La polémica acabó acaparrando muchos titulares y ensombreciendo al menos en parte el primer resultado concreto e importante del encuentro: el acuerdo para entregar nueva ayuda financiera a Ucrania, a través de un préstamo por un total 50.000 millones de euros que se financiará con los intereses generados por los activos rusos congelados, en su mayoría en bancos europeos. El dinero servirá a financiar la compra de armas y empezar a reconstruir las infraestructuras dañadas del país. Un resultado importante para el presidente de Ucrania, Volodimir Zelesnky, en un momento en el que Rusia está consiguiendo avances en el frente militar poniendo a prueba la defensa ucraniana. Zelesky viajó a Apulia para participar en persona en la sesión del encuentro dedicada a Ucrania y que este viernes será uno de los 10 jefes de Estado que se verán para un encuentro bilateral con el papa Francisco, el primer pontífice en participar en la cumbre, que en 2025 celebrará su edición número 50.

“Se trata de una clara señal al presidente ruso para que entienda que no puede esperar que por problemas fiscales cese nuestra ayuda a Ucrania”, dijo, en una declaración sin preguntas a los medios, el canciller alemán Olaf Scholz, quien calificó de “histórica” la decisión de la cumbre. “Ahora tenemos que trabajar en su implementación”, añadió. En la misma línea se expresó la presidenta de la Comisión europea, Ursula Von Der Leyen. “Es una fuerte señal que estamos enviando a Ucrania de que los apoyaremos en su lucha por la libertad el tiempo que sea necesario, pero también para (el presidente ruso, Vladimir) Putin, que no puede prevalecer sobre nosotros”, celebró al término de la primera jornada de la cumbre. “El mensaje también es que no son los contribuyentes europeos los que están pagando por el daño que Putin está causado con su guerra de agresión, porque serán las ganancias extraordinarias de los activos congelados en Europa las que contribuirán a este préstamo de 50.000 millones de euros para Ucrania”, agregó.
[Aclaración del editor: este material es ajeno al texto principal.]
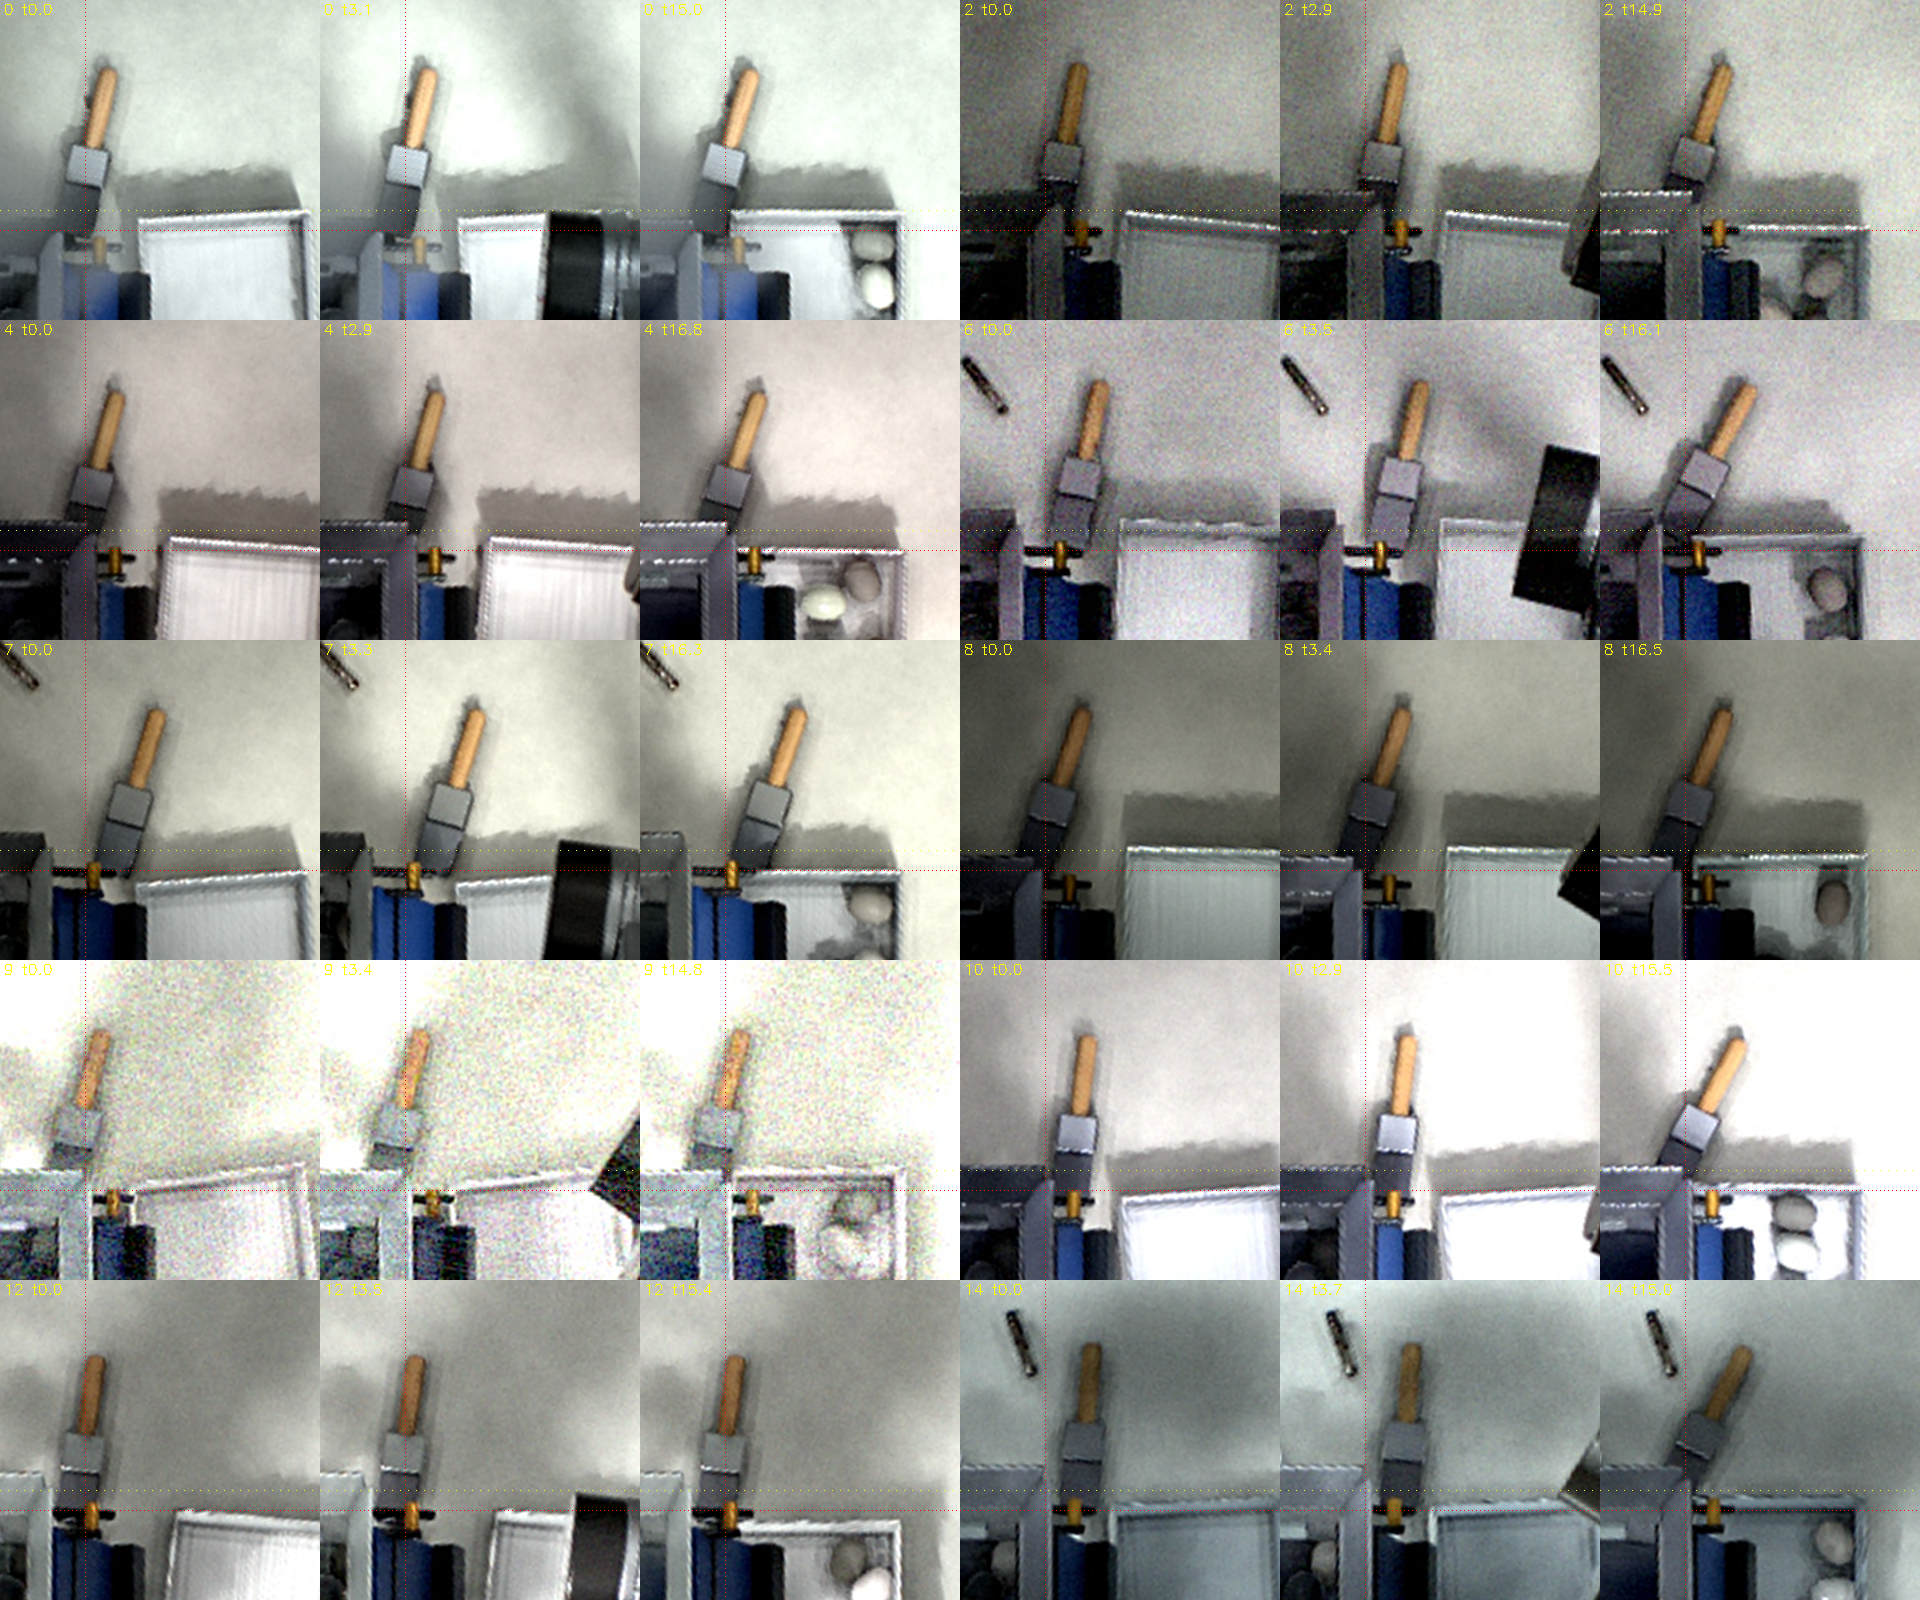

Meloni, confirmando al término de la jornada que se había logrado el acuerdo, dijo: “Han transcurrido 841 días desde el inicio de la guerra de agresión de Rusia contra Ucrania. Durante este largo período, la heroica resistencia de los ucranianos ha impedido a Putin llevar a cabo su plan, y la unidad y la unidad de propósito de Occidente han garantizado que la nación agredida reciba la ayuda que necesita para defender su libertad”

En un mensaje en X, acompañado por las fotos de la reunión con los otros líderes, Zelensky comentó así el espaldarazo financiero recibido: “Cada reunión sirve para dar a Ucrania nuevas oportunidades de victoria. Estoy agradecido a todos nuestros socios”. Poco después firmó con Biden un acuerdo bilateral de seguridad para los próximos 10 años.

Apoyo al plan de EEUU para la tregua en Gaza

El acuerdo sobre Ucrania dejó en un segundo plano el otro asunto importante de la agenda del primer día de la cumbre: Gaza. Al finalizar la primera jornada, fue la misma Meloni quien confirmó lo que circulaba con las primeras filtraciones del borrador de las conclusiones del G7 sobre Oriente Medio: “Confirmo el apoyo unánime a la propuesta de Estados Unidos para un alto el fuego, la liberación de los rehenes y el respaldo y la protección de la población civil”. La propuesta es la que presentó el pasado 31 de mayo el presidente Joe Biden y que el Consejo de Seguridad de Naciones Unidas apoyó el lunes pasado con la aprobación de una resolución para un alto el fuego presentada por EEUU. El texto salió adelante con 14 votos a favor y la abstención de Rusia.

“Hemos coincidido en no escatimar en esfuerzos para evitar una escalada y una solución política duradera de la crisis con el objetivo de los 'dos pueblos, dos Estados'”, dijo la primera ministra italiana, desde el campo de golf de Borgo Egnazia, donde los líderes tomaron la segunda foto de familia del día, antes de participar en la cena ofrecida por el presidente de la Repubblica de Italia, Sergio Mattarella. Desde allí, fue el mismo Biden, quien no participará al convite por estar demasiado cansado, quien alejó la posibilidad de que se logre pronto un alto el fuego. Preguntado al respecto por los periodistas presentes, contestó con un lacónico “no”.